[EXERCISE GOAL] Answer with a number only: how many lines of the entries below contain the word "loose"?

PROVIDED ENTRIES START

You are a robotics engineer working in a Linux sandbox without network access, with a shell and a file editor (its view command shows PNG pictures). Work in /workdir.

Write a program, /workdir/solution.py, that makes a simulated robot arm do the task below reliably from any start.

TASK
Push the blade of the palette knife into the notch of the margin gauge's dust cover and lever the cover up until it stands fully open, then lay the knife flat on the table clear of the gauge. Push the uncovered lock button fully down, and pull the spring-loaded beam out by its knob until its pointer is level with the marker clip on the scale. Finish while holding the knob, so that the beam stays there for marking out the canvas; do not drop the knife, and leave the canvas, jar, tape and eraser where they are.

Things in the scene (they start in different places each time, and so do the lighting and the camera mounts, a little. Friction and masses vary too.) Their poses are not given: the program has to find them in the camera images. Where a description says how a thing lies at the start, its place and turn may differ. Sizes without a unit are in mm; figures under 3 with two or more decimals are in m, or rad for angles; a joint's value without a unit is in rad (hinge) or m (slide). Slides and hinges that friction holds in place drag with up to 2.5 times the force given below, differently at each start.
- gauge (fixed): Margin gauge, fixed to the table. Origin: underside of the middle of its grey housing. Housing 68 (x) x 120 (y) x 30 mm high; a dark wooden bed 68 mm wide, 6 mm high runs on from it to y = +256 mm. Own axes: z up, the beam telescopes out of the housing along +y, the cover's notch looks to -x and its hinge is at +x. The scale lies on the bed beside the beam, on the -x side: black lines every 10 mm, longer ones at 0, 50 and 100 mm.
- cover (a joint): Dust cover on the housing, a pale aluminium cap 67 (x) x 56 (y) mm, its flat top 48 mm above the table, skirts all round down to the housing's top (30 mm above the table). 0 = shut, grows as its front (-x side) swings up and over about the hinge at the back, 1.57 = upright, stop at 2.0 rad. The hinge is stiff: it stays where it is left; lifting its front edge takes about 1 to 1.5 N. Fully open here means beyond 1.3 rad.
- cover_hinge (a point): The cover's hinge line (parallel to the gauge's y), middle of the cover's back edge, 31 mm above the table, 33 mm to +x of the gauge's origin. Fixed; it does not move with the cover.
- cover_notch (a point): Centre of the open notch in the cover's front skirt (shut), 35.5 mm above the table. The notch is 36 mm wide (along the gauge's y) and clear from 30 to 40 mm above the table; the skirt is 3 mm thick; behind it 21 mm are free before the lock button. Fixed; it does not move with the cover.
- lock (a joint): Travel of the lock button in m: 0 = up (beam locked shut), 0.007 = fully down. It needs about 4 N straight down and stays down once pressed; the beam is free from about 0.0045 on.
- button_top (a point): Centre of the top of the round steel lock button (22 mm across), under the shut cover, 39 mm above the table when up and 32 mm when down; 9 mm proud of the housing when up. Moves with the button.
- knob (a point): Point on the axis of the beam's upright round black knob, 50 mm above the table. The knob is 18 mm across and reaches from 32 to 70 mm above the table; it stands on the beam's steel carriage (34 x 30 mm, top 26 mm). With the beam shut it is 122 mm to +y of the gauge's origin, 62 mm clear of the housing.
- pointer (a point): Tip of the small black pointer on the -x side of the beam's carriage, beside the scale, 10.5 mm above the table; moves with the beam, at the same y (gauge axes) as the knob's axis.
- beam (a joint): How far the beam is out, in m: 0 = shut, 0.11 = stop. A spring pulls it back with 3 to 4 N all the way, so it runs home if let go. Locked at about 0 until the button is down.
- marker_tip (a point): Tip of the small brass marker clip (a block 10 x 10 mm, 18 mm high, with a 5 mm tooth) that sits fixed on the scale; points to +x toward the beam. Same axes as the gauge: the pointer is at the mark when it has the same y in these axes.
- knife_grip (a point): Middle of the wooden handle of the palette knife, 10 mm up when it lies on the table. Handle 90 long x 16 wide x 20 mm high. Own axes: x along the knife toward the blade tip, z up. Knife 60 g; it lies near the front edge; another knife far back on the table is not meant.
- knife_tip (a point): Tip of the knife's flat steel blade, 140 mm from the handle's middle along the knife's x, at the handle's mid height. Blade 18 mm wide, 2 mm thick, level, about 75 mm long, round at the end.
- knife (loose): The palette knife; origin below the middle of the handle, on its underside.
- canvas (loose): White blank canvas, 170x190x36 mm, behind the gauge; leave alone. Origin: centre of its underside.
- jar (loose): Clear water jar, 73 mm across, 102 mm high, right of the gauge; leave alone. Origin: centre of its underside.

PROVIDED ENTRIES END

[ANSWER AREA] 3